Tuesday, November 16, 2010

Things I've Learned in the Peace Corps

Or Some Things You May Not Know about Life in the Peace Corps Peru

1) I am too impatient to wait for the rain to finish so I’ll walk down the street in the pouring rain while my Quechua speaking companions stare at me from their door frames. I guess there is too much “Wisconsin” in me to let a little think like weather keep me from where I want to be.

2) I am very paranoid. When you’re the only outsider in a small town it’s easy to think everyone is talking about you. When people look at you, say something quickly in a foreign language and then laugh, it’s even easier to believe they’re talking about you.

3) Drinking cold drinks at night makes you sick, as does forgetting to wear a scarf and hot showers in the morning. And it’s your own fault so don’t expect anyone to feel sorry for you.

4) Personal space is a figment of my imagination. Obviously it does not exist on combis or collectives but also when I am reading outside, drawing my World Map, or walking down the street. Small children, stop touching me for five minutes!

5) Even I have a limit to how much reading I can do in one day. Which is why I am sitting at my desk writing this blog entry in a notebook by candlelight because it’s pouring rain outside and we don’t have electricity.

6) Campo Social Studies: Everyone in the world believes in God. Except for the Chinese, who believe in Buddha.

7) That in my day to day life, I use a lot of water. I recently discovered this when we were without water for a week. Drinking, cooking, bathing, washing, laundry – water truly is a precious commodity.

8) One of the Peace Corps slogans is “The toughest job you’ll ever love.” For me, the toughest part of the Peace Corps isn’t the actual work (I love my youth group) but the isolation and all of the free time. If you really want to get to know yourself, join the Peace Corps. After two years, alone in the campo, you’ll either be comfortable with your own thoughts or crazy.

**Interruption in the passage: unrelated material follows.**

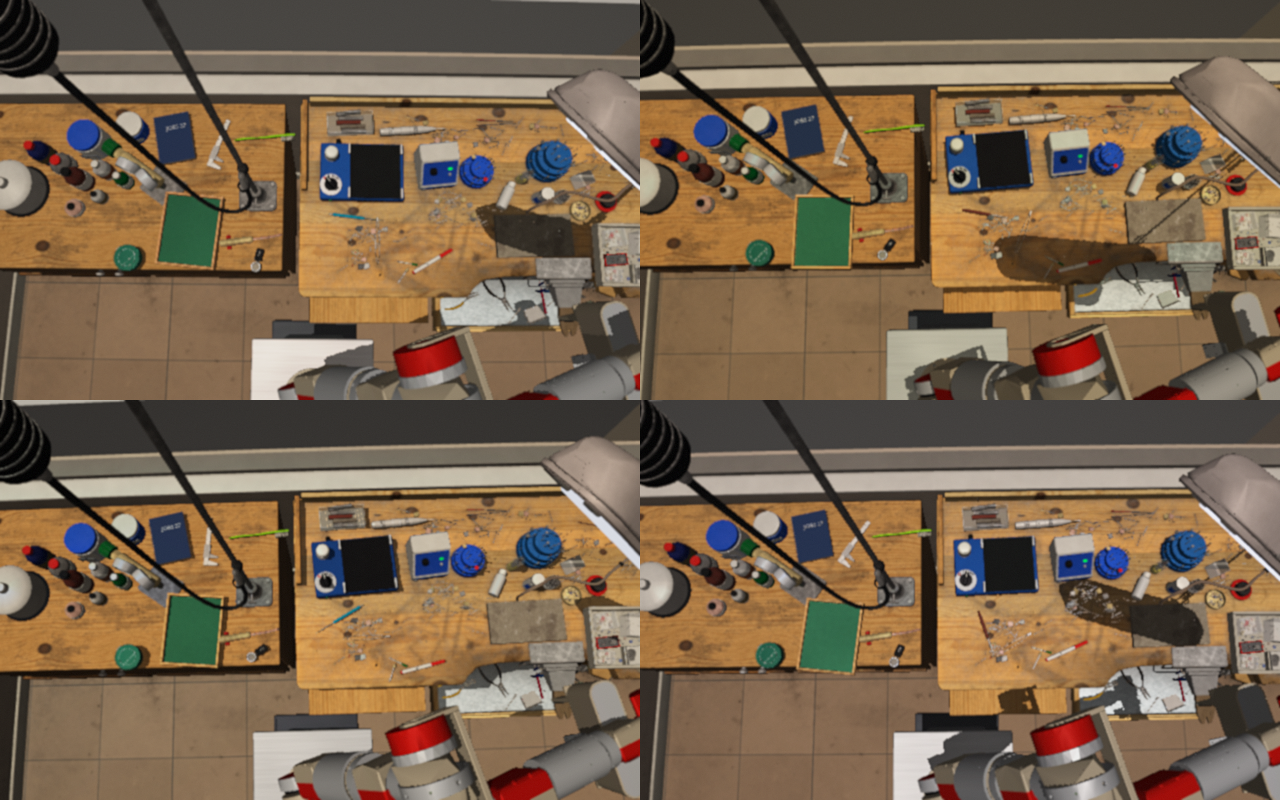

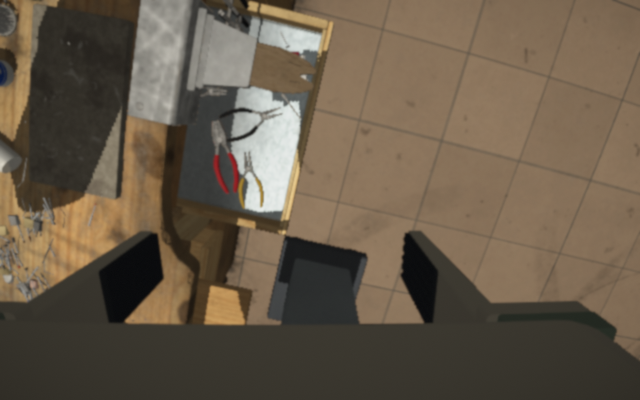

9) During a perpetual power outage, going to bed after dinner at 8:30 isn’t so bad. I actually view it as a treat. Until the battery on my iPod dies and I’m stuck in bed at 8:30 without the diversion of a good audiobook.

10) Bowel movements are acceptable dinner conversation. And coffee conversation, and late night at the hostel conversation, and call a friend to chat conversation. Peace Corps volunteers talk about poop… a lot.

11) I can adapt to more than I ever thought possible. Soup everyday – check. No electricity – check. No internet – check. No showers – check. Pit toilet – check. No Target stores – well, you can’t expect me to adapt to everything.

12) A letter, e-mail, or package from family or friends can really make my day, or even my week. And knowing that my parents are a phone call away makes an immeasurable difference.

13) Kraft Macaroni and Cheese and Skippy Peanut Butter are the two best processed foods ever created. As my friend John William said, “This Mac and Cheese couldn’t be better if it had been made by Jesus Himself.”

14) There are things about Peru that I will never understand no matter how long I live here.

15) That when you join the Peace Corps your world becomes very small. You expect the opposite to be true – you move to a new part of the world, you meet people from across the States, and you immerse yourself in a new culture – there should be loads to talk about. But without a common history and updates on world events (Did they ever stop that oil leak? Is Obama still president? Did Feingold really lose the election?), most Peace Corps volunteer conversations end up being about life in the campo, Peace Corps policies, and Peace Corps gossip. And, of course, poop.

16) People will say anything here to please you – even if it couldn’t be further from the truth. This may be nice at the time but does not bode well for my general state of paranoia.

17) I will meet the friendliest people on collectives. On my last trip back to site, a friendly woman talked to me the whole trip – more than any adult at my site has engaged me thus far. Unfortunately, she doesn’t live at site and I’ll probably never see her again. But it made one packed like sardines ride a lot more enjoyable.

18) It is a sad, but true, fact that watching construction vehicles go up and down the road in front of my house is often the most exciting part of my day. It is especially entertaining when we’ve had rain all afternoon and the road is completely mud.

19) Eating potato skins will probably kill you. Beware!

20) It’s okay to go to the bathroom anywhere. Without shame. Even if that means urinating on the door to a latrine instead of going inside.

21) Nothing will ever go as planned. So I’m going to plan on things not going as planned and then, maybe, they’ll go as planned.

22) Peru is a breath-takingly beautiful country full of kind and wonderful people. But, as L. Frank Baum eloquently put it, “There is no place like home.” I can’t wait to be in Wisconsin again.